Natasha pouted so prettily I wondered if we were in a scene from a 1950s’ Soviet romantic comedy. We were both acting a part, and both knew it, with only a matter of a few frames and some passionate glances before we kissed.

“Perhaps you’d like to come to my apartment for coffee or a drink? My flatmate’s away at the moment, visiting her mother in Kiev, so we won’t be disturbed.”

The way she looked at me as she spoke made me aware of the sweat on my skin, the hair on my arms suddenly erect. I patted her hand, the flesh cool and tender under mine. I felt as if I were stroking some wild creature, one that could turn and bite at any moment, and probably would.

We pulled up outside one of the seven-story apartment blocks that litter that part of Dubai, and the driver stopped the meter.

“Fifteen dirhams.”

I gave him thirty, half for the ride and half as a tip; you never know when you might need a helpful and discreet taxi driver. He gave me the merest hint of a wink as he unlocked the door; this was obviously the kind of journey he made several times a night. I helped Natasha out of the taxi, noticing the way the slit in her skirt revealed her slim thighs. The air felt greasy, soiled, smearing my hands and face with something thicker than sweat.

As the taxi drove off, Natasha led me toward the front door of her building. A security guard paid us no attention as we walked toward the lifts, concentrating instead on his mobile phone. Like the taxi driver, he probably saw several such scenes every evening. Natasha’s heels beat a Morse code of desire on the marble floor, a message for which I didn’t need a translator.

Natasha stood closer to me than the lift necessitated, and her perfume seemed headier than ever, almost like a drug. We turned left out of the lift and down the sort of corridor you don’t find in Bishkek apartment blocks: tiled, with windows facing an inner garden courtyard. Natasha’s door was at the far end, and she fumbled in her bag for the key. I wondered if there would be an irate “husband” inside, ready to proclaim his outrage, an outrage that could only be calmed by money, but the apartment felt deserted.
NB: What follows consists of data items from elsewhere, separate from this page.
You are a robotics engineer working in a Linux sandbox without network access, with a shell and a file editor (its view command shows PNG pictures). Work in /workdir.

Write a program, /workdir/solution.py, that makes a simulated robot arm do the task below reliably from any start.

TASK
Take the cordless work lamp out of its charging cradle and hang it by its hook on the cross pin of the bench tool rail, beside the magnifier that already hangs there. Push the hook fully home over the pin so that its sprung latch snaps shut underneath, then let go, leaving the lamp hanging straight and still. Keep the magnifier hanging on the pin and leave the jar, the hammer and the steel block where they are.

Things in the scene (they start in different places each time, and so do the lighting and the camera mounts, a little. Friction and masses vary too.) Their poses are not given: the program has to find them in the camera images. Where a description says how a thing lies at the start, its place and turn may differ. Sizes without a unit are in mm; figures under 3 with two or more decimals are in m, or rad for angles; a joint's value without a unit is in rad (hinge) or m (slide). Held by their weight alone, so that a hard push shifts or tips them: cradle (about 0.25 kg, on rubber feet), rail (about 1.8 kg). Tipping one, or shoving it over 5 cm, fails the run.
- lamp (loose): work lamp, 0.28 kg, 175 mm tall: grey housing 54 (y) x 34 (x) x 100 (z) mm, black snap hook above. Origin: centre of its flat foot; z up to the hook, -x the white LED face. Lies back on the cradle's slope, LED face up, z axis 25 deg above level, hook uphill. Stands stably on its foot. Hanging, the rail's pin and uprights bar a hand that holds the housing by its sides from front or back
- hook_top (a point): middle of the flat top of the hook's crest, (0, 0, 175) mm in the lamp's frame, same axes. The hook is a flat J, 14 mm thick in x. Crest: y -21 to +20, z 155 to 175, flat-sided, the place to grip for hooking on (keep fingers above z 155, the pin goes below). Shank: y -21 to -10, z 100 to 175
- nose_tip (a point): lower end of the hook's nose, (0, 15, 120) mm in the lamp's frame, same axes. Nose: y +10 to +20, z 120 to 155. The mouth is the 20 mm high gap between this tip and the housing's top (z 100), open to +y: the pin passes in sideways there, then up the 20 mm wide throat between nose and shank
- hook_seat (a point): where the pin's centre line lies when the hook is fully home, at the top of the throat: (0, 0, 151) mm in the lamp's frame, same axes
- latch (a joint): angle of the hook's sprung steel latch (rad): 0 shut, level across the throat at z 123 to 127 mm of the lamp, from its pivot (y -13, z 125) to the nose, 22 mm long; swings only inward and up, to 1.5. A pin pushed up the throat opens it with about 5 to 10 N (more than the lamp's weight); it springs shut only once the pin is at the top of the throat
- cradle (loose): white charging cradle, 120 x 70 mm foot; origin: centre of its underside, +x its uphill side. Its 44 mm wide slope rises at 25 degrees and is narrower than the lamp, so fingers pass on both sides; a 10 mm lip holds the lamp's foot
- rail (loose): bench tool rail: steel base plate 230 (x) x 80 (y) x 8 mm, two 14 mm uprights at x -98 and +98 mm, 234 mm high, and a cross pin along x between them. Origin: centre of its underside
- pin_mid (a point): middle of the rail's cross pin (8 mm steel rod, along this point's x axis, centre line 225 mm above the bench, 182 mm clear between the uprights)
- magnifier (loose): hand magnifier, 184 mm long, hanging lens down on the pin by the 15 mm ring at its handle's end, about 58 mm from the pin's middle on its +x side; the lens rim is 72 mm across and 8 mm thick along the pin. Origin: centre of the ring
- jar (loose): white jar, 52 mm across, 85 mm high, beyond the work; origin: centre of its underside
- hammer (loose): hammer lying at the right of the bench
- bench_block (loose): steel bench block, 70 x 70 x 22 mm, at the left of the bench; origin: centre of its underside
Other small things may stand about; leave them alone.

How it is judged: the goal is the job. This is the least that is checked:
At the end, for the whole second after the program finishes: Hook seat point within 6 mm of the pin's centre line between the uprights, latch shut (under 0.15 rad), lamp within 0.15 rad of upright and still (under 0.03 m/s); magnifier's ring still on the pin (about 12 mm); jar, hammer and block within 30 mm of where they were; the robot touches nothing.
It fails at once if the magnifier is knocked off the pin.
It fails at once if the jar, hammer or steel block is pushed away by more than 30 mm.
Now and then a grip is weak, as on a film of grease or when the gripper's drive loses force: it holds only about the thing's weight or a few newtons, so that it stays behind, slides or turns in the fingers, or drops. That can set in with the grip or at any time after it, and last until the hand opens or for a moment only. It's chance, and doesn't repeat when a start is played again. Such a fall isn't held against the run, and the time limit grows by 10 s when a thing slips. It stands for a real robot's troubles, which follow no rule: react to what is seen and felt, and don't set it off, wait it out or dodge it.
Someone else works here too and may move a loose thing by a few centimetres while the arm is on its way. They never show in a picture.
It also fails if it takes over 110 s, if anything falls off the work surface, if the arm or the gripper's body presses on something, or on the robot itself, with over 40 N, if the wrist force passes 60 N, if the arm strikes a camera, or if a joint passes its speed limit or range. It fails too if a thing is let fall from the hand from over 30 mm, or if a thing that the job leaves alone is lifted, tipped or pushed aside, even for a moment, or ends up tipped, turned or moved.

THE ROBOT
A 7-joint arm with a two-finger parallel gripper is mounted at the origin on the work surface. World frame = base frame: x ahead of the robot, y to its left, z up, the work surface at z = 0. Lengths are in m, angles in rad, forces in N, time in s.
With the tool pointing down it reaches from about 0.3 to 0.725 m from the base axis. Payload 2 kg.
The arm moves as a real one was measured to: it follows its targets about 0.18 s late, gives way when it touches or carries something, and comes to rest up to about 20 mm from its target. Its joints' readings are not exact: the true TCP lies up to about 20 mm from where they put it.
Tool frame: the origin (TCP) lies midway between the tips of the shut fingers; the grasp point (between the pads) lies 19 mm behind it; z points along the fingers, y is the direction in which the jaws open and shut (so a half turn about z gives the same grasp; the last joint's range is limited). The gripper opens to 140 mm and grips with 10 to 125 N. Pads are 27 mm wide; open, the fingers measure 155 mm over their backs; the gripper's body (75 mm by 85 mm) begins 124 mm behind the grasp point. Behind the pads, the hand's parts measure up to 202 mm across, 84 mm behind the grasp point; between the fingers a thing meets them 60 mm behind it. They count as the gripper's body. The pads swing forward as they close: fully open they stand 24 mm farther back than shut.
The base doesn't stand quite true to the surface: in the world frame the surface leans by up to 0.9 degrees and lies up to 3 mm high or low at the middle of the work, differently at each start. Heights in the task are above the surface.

Natasha turned on a couple of side lights on low tables on either side of a long leather sofa. Set to one side, near floor-to-ceiling balcony doors, a small table with matching chairs was the only other furniture in the room. The apartment had all the romantic atmosphere and lived-in charm of a furniture showroom during a going-out-of-business sale.

Natasha dumped her handbag on the table and disappeared into the kitchen.

“Another vodka, darling?” she called out. “You were drinking vodka? I couldn’t smell anything on your breath.”